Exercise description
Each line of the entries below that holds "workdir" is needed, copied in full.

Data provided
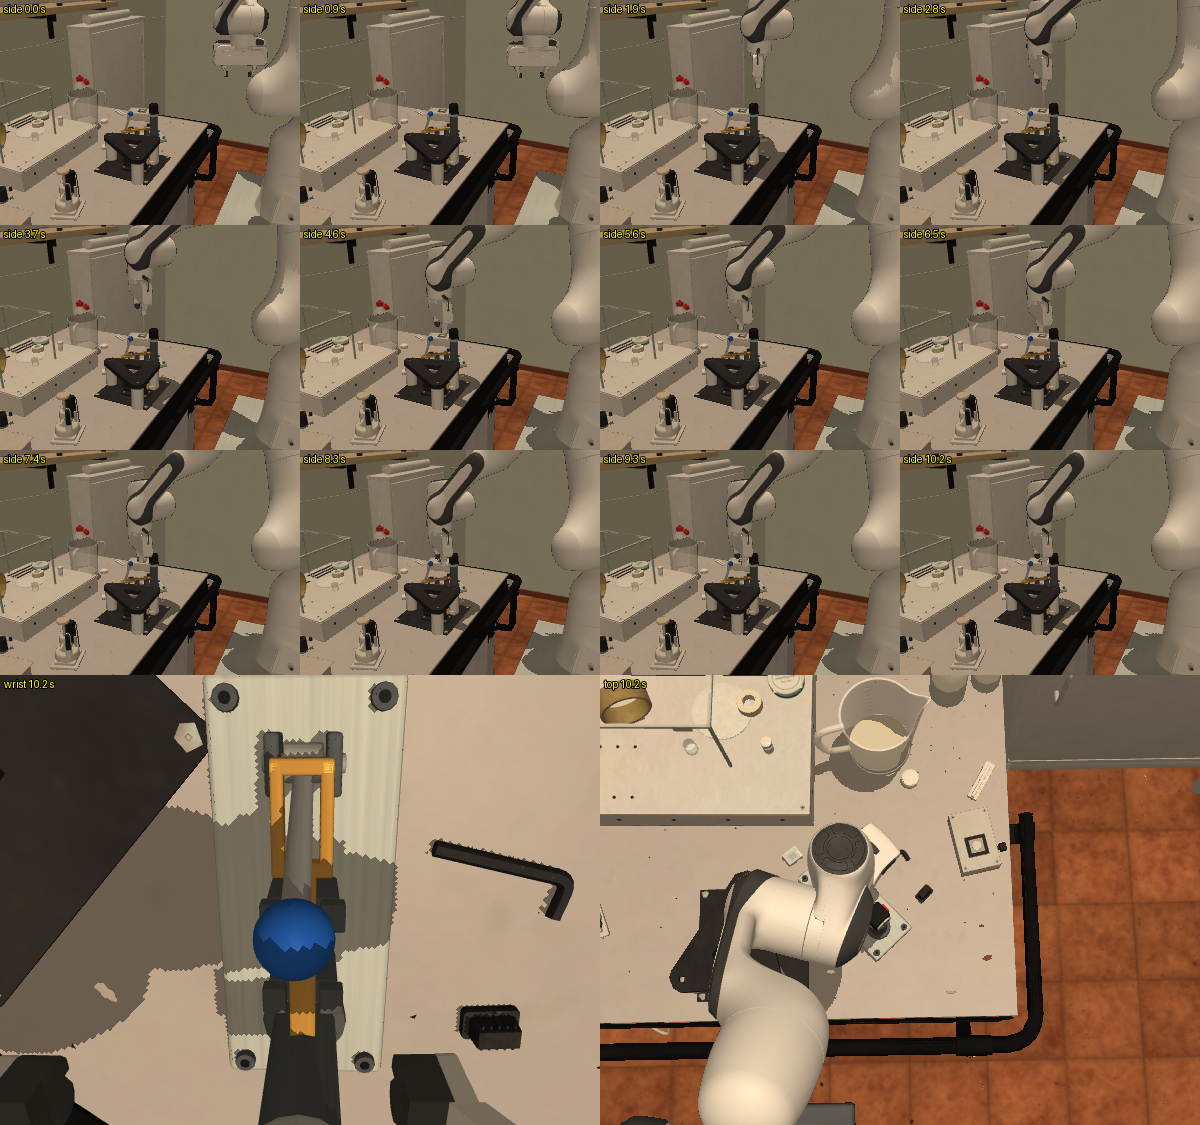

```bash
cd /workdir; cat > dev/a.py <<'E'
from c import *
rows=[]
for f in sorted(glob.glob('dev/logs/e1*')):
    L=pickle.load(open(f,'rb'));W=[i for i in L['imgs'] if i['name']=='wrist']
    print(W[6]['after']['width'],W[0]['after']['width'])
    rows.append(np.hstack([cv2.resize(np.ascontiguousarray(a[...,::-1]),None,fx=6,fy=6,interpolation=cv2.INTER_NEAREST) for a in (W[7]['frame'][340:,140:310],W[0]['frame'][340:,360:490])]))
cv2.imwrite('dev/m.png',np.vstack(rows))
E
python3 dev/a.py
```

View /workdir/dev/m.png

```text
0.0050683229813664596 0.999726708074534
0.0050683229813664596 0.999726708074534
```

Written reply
cd /workdir; cat > dev/a.py <<'E'
View /workdir/dev/m.png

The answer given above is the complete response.